Many a man paused to stare at Shannon’s death. HRH Albert was not one of them. If anything his sharp tongue lashed the gawkers back to their duties aboard HMS Racoon as it led the smaller ships of the first division in the envelopment of the American right. His captain was so intent on the last ships in the American line that he did not notice the flotilla hugging the coast to the south. He had no idea the initiative had slipped from his fingers until an XV-inch shell landed amidships. The lookout that should have seen them was flung into the sea as the mast he was atop flew apart in a cloud of splinters. Another huge shell and then another arced toward the corvettes. Against wooden ships, Dahlgren’s shells smashed their way into the gun decks before exploding with such force to create shambles and a butcher’s yard.
Albert scanned the shore but could see only the faintest shapes close to the water. He scampered up the rigging to give height to his glasses. “By God,” he muttered to himself, “more of those damned monitors.” They were the three monitors whose repairs had been rushed forward at Port Royal, and they were slowly moving toward the corvettes. The second monitor shell to strike Racoon stove a great hole in her hull. The third killed the captain and sent Albert in a bloody heap on the shattered deck. Fires broke out to feed on the mass of new kindling, and the ship began to list strongly. Strong hands lifted the prince down into a boat. Despised or not, he was still Victoria’s son, and Racoon’s tars would not have it said they left her boy to die.
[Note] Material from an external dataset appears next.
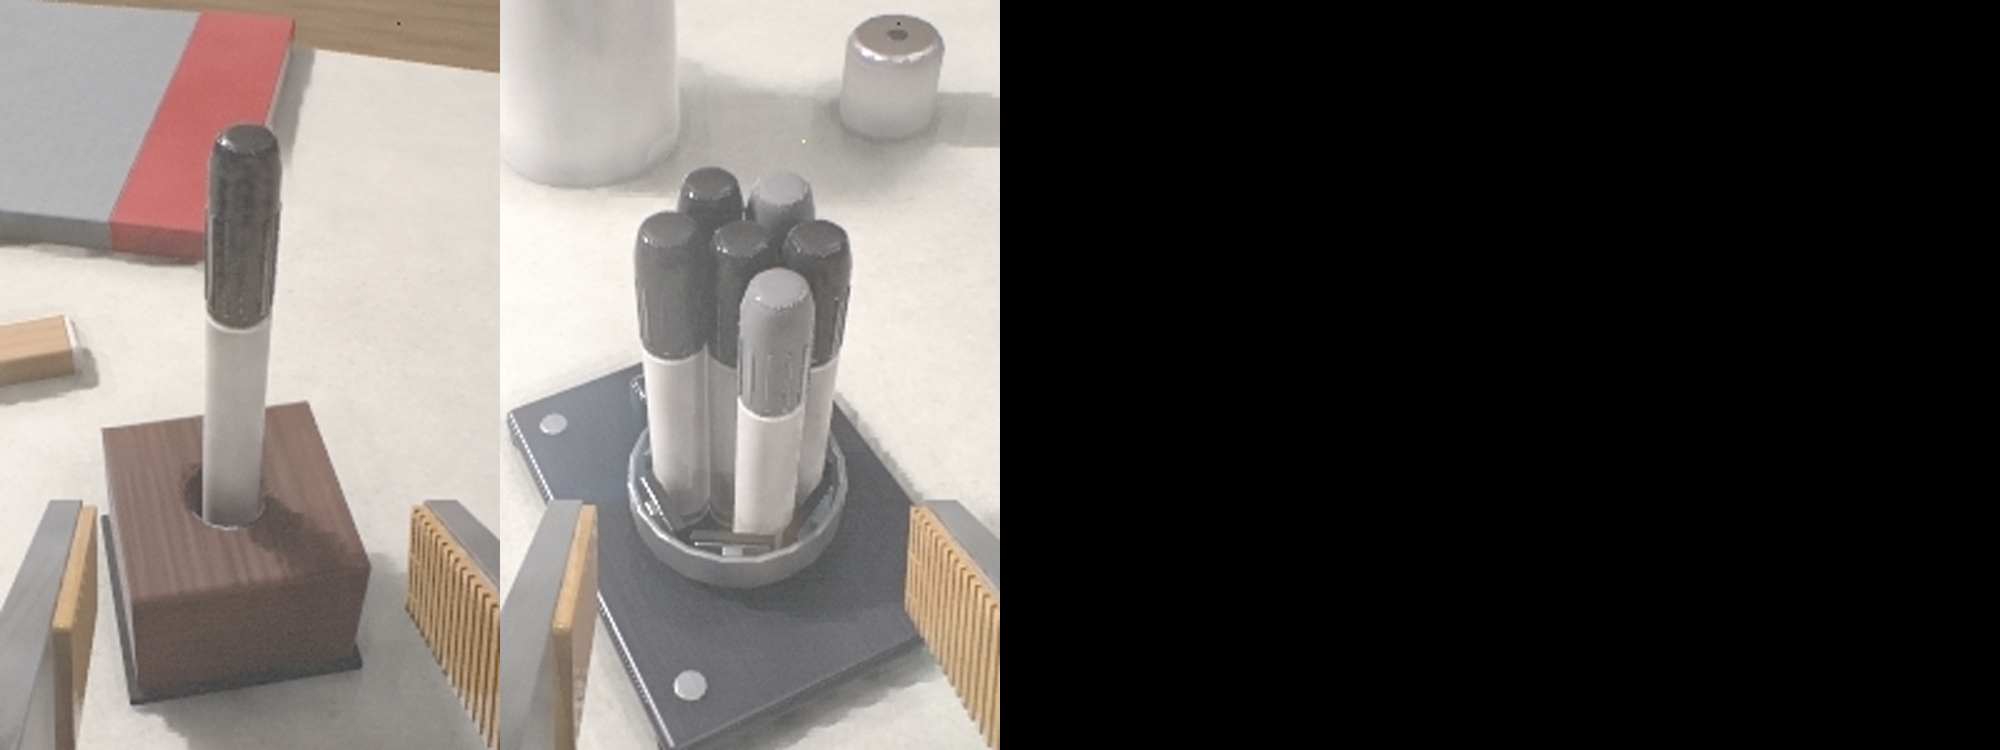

On the other flank the British envelopment had run into Dahlgren’s swarm of gunboats, which were rapidly closing on the main fight. There HMS Resistance had picked out USS Wabash for its duel as the largest American ship after New Ironsides. The two were pounding away at only fifty yards, the side of each ship spitting tongues of fire. Resistance’s heavy nineteen-gun broadside battery had a target it was designed for, a traditional wooden warship. Her gun crews were rapid and accurate. Big chunks of Wabash’s side and deck were smashed, but her own broadside battery of seven XI-inch Dahlgrens and a 150-pounder Parrot gun were just as destructive to the armored hull of the enemy. So close were the ships that Wabash’s shot was breaking through the ruptured armor and followed by a shell to explode inside the gun deck.